Remulla did not state if he had issued a formal instruction to prevent POGO investigations, or if accused officials are under investigation.

But he added: “We will only act if there is really a police matter that is necessary for us to police or for the NBI to work on, but in the meantime we will not do it because it may worsen the situation.”

Remulla’s extraordinary announcement hints at a turning point in government handling of foreign-facing online gaming licensees, whose advancing compliance requirements and tax audits under the administration of Rodrigo Duterte drove out numerous POGOs and service companies.

It also serves as a grim sequel of high-level malfeasance to a massive racket run by immigration officials throughout the Philippines’ largest airport, in which POGO and illegal online gaming employees from China were waved through immigration in exchange for bribes.

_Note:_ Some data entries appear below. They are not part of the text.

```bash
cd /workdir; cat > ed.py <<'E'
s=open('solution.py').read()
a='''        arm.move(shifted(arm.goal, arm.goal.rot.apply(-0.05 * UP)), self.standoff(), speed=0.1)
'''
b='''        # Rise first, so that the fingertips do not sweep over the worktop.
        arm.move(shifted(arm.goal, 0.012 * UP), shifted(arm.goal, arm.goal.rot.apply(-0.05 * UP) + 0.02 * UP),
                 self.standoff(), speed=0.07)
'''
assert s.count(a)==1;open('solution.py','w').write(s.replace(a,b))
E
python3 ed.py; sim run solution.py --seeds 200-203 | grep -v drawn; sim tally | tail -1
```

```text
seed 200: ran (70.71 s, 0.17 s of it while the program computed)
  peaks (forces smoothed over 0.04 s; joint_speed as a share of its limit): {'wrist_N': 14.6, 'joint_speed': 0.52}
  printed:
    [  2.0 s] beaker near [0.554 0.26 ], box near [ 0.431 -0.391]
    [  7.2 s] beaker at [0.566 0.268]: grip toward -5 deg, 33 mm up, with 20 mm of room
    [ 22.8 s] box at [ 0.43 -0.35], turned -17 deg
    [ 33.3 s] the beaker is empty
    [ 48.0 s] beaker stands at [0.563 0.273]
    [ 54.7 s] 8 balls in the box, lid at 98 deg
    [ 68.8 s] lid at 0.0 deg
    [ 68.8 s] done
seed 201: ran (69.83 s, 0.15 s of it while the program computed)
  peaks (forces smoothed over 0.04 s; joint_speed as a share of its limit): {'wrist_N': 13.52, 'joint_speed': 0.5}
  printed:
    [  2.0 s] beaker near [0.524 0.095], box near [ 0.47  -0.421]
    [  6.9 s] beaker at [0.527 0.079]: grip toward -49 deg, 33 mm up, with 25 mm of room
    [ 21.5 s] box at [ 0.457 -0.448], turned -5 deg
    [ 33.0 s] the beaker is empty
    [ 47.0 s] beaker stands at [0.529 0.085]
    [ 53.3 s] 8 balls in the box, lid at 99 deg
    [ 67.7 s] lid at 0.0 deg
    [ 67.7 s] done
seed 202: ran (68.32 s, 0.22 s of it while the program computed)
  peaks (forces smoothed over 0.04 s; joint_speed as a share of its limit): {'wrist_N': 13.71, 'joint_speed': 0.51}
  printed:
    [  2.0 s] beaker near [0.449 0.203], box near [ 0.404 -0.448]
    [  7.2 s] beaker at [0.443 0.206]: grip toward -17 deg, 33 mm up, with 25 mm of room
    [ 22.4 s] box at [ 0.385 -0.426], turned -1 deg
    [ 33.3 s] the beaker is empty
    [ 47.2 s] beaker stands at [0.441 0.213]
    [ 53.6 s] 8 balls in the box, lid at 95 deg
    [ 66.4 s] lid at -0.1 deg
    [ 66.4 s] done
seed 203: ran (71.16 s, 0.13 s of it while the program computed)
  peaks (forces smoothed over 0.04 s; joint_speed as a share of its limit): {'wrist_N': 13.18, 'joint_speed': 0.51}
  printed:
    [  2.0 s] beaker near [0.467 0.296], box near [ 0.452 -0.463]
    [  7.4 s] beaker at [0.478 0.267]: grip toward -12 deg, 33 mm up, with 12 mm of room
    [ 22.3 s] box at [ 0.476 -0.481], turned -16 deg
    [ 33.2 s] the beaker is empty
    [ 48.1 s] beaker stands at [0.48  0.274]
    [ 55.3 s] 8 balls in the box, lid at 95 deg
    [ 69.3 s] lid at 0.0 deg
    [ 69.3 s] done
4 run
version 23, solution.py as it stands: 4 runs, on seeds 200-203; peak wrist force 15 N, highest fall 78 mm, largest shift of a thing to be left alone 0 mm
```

The announcement comes within a month of the inauguration of President Ferdinand Marcos Jr. for his six-year term, and suggests that Marcos, like Duterte, will not be inclined to attack POGO licensees with the ferocity that Beijing has demanded since before the coronavirus pandemic began.

It also suggests that the Marcos government may be interested in the POGO segment restoring some of its lustre and earning power that suffered terribly under pressure from Beijing, pandemic labour restrictions, and bureaucratic scrutiny.

Marcos has yet to name the new chairman of gambling regulator PAGCOR, a key policy index on the future of online and land-based gaming in the Philippines.